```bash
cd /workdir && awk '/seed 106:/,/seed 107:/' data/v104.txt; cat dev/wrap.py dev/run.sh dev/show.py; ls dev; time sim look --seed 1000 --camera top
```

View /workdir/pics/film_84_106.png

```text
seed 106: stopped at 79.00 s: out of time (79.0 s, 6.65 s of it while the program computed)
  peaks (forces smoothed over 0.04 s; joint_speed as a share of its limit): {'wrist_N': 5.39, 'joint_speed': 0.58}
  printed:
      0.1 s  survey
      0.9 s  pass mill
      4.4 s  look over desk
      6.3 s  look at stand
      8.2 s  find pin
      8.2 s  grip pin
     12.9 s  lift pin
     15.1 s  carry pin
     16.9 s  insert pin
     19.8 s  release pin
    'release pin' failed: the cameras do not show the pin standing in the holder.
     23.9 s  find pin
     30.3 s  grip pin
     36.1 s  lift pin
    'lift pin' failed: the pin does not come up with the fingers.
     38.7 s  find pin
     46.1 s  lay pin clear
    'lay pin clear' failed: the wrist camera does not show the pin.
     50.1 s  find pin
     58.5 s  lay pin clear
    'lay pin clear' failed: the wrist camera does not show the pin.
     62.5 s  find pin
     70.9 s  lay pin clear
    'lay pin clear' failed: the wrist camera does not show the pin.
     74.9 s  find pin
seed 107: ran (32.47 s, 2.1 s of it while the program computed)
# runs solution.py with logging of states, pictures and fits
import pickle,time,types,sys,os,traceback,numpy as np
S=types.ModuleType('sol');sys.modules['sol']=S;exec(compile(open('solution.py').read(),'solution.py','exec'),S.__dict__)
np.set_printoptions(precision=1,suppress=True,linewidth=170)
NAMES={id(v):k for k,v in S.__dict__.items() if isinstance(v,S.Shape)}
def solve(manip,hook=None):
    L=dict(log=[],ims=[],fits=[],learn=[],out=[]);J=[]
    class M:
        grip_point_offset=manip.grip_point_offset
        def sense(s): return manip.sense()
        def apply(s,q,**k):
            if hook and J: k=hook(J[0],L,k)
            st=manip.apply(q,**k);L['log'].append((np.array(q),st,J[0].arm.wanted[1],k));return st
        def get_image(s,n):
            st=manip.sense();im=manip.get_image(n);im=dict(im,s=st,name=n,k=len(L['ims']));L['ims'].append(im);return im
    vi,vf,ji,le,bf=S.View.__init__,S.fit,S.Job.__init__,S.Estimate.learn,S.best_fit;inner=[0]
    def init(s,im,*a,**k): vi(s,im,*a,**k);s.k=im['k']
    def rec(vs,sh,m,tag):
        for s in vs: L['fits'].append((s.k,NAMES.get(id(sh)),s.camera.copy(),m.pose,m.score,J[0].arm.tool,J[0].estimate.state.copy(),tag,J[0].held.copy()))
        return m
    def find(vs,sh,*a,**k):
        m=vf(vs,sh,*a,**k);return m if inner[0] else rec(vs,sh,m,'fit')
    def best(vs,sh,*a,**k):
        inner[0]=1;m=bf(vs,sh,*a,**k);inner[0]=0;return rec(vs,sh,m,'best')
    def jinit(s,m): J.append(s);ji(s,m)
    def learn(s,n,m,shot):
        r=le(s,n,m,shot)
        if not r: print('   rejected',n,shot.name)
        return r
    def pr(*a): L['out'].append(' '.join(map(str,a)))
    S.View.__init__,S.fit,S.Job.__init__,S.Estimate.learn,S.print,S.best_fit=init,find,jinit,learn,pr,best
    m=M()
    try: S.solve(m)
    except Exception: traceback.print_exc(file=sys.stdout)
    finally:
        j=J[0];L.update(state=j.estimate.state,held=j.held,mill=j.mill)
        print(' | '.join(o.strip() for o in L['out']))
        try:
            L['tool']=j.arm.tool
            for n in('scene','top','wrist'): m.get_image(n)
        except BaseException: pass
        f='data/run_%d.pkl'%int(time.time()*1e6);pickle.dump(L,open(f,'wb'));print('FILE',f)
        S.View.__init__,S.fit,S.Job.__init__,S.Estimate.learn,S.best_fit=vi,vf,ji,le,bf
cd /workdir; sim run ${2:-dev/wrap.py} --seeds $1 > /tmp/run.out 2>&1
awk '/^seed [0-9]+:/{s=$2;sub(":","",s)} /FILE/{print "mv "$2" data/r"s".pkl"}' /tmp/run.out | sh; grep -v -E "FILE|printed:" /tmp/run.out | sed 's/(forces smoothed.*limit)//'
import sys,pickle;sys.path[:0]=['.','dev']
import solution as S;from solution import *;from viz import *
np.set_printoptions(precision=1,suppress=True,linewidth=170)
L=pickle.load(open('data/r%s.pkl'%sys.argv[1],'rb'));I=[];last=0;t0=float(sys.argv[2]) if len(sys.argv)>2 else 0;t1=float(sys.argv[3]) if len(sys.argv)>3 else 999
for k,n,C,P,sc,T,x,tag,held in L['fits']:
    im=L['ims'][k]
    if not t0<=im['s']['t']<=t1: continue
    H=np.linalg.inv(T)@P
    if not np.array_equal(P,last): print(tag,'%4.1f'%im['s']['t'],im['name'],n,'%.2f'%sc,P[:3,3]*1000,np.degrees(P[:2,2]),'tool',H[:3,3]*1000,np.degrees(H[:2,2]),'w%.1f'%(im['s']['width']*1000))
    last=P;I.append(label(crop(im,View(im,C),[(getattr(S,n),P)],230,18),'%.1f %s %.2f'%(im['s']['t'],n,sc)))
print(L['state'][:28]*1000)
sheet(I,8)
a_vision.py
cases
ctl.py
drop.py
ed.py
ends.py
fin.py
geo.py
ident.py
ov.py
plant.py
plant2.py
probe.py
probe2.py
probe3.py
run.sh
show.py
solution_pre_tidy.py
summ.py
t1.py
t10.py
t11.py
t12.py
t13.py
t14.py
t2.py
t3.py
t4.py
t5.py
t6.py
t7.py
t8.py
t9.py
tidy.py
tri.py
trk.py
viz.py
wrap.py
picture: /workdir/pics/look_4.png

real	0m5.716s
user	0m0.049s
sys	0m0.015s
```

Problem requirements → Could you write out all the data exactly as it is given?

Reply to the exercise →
```bash
cd /workdir && awk '/seed 106:/,/seed 107:/' data/v104.txt; cat dev/wrap.py dev/run.sh dev/show.py; ls dev; time sim look --seed 1000 --camera top
```

View /workdir/pics/film_84_106.png

```text
seed 106: stopped at 79.00 s: out of time (79.0 s, 6.65 s of it while the program computed)
  peaks (forces smoothed over 0.04 s; joint_speed as a share of its limit): {'wrist_N': 5.39, 'joint_speed': 0.58}
  printed:
      0.1 s  survey
      0.9 s  pass mill
      4.4 s  look over desk
      6.3 s  look at stand
      8.2 s  find pin
      8.2 s  grip pin
     12.9 s  lift pin
     15.1 s  carry pin
     16.9 s  insert pin
     19.8 s  release pin
    'release pin' failed: the cameras do not show the pin standing in the holder.
     23.9 s  find pin
     30.3 s  grip pin
     36.1 s  lift pin
    'lift pin' failed: the pin does not come up with the fingers.
     38.7 s  find pin
     46.1 s  lay pin clear
    'lay pin clear' failed: the wrist camera does not show the pin.
     50.1 s  find pin
     58.5 s  lay pin clear
    'lay pin clear' failed: the wrist camera does not show the pin.
     62.5 s  find pin
     70.9 s  lay pin clear
    'lay pin clear' failed: the wrist camera does not show the pin.
     74.9 s  find pin
seed 107: ran (32.47 s, 2.1 s of it while the program computed)
# runs solution.py with logging of states, pictures and fits
import pickle,time,types,sys,os,traceback,numpy as np
S=types.ModuleType('sol');sys.modules['sol']=S;exec(compile(open('solution.py').read(),'solution.py','exec'),S.__dict__)
np.set_printoptions(precision=1,suppress=True,linewidth=170)
NAMES={id(v):k for k,v in S.__dict__.items() if isinstance(v,S.Shape)}
def solve(manip,hook=None):
    L=dict(log=[],ims=[],fits=[],learn=[],out=[]);J=[]
    class M:
        grip_point_offset=manip.grip_point_offset
        def sense(s): return manip.sense()
        def apply(s,q,**k):
            if hook and J: k=hook(J[0],L,k)
            st=manip.apply(q,**k);L['log'].append((np.array(q),st,J[0].arm.wanted[1],k));return st
        def get_image(s,n):
            st=manip.sense();im=manip.get_image(n);im=dict(im,s=st,name=n,k=len(L['ims']));L['ims'].append(im);return im
    vi,vf,ji,le,bf=S.View.__init__,S.fit,S.Job.__init__,S.Estimate.learn,S.best_fit;inner=[0]
    def init(s,im,*a,**k): vi(s,im,*a,**k);s.k=im['k']
    def rec(vs,sh,m,tag):
        for s in vs: L['fits'].append((s.k,NAMES.get(id(sh)),s.camera.copy(),m.pose,m.score,J[0].arm.tool,J[0].estimate.state.copy(),tag,J[0].held.copy()))
        return m
    def find(vs,sh,*a,**k):
        m=vf(vs,sh,*a,**k);return m if inner[0] else rec(vs,sh,m,'fit')
    def best(vs,sh,*a,**k):
        inner[0]=1;m=bf(vs,sh,*a,**k);inner[0]=0;return rec(vs,sh,m,'best')
    def jinit(s,m): J.append(s);ji(s,m)
    def learn(s,n,m,shot):
        r=le(s,n,m,shot)
        if not r: print('   rejected',n,shot.name)
        return r
    def pr(*a): L['out'].append(' '.join(map(str,a)))
    S.View.__init__,S.fit,S.Job.__init__,S.Estimate.learn,S.print,S.best_fit=init,find,jinit,learn,pr,best
    m=M()
    try: S.solve(m)
    except Exception: traceback.print_exc(file=sys.stdout)
    finally:
        j=J[0];L.update(state=j.estimate.state,held=j.held,mill=j.mill)
        print(' | '.join(o.strip() for o in L['out']))
        try:
            L['tool']=j.arm.tool
            for n in('scene','top','wrist'): m.get_image(n)
        except BaseException: pass
        f='data/run_%d.pkl'%int(time.time()*1e6);pickle.dump(L,open(f,'wb'));print('FILE',f)
        S.View.__init__,S.fit,S.Job.__init__,S.Estimate.learn,S.best_fit=vi,vf,ji,le,bf
cd /workdir; sim run ${2:-dev/wrap.py} --seeds $1 > /tmp/run.out 2>&1
awk '/^seed [0-9]+:/{s=$2;sub(":","",s)} /FILE/{print "mv "$2" data/r"s".pkl"}' /tmp/run.out | sh; grep -v -E "FILE|printed:" /tmp/run.out | sed 's/(forces smoothed.*limit)//'
import sys,pickle;sys.path[:0]=['.','dev']
import solution as S;from solution import *;from viz import *
np.set_printoptions(precision=1,suppress=True,linewidth=170)
L=pickle.load(open('data/r%s.pkl'%sys.argv[1],'rb'));I=[];last=0;t0=float(sys.argv[2]) if len(sys.argv)>2 else 0;t1=float(sys.argv[3]) if len(sys.argv)>3 else 999
for k,n,C,P,sc,T,x,tag,held in L['fits']:
    im=L['ims'][k]
    if not t0<=im['s']['t']<=t1: continue
    H=np.linalg.inv(T)@P
    if not np.array_equal(P,last): print(tag,'%4.1f'%im['s']['t'],im['name'],n,'%.2f'%sc,P[:3,3]*1000,np.degrees(P[:2,2]),'tool',H[:3,3]*1000,np.degrees(H[:2,2]),'w%.1f'%(im['s']['width']*1000))
    last=P;I.append(label(crop(im,View(im,C),[(getattr(S,n),P)],230,18),'%.1f %s %.2f'%(im['s']['t'],n,sc)))
print(L['state'][:28]*1000)
sheet(I,8)
a_vision.py
cases
ctl.py
drop.py
ed.py
ends.py
fin.py
geo.py
ident.py
ov.py
plant.py
plant2.py
probe.py
probe2.py
probe3.py
run.sh
show.py
solution_pre_tidy.py
summ.py
t1.py
t10.py
t11.py
t12.py
t13.py
t14.py
t2.py
t3.py
t4.py
t5.py
t6.py
t7.py
t8.py
t9.py
tidy.py
tri.py
trk.py
viz.py
wrap.py
picture: /workdir/pics/look_4.png

real	0m5.716s
user	0m0.049s
sys	0m0.015s
```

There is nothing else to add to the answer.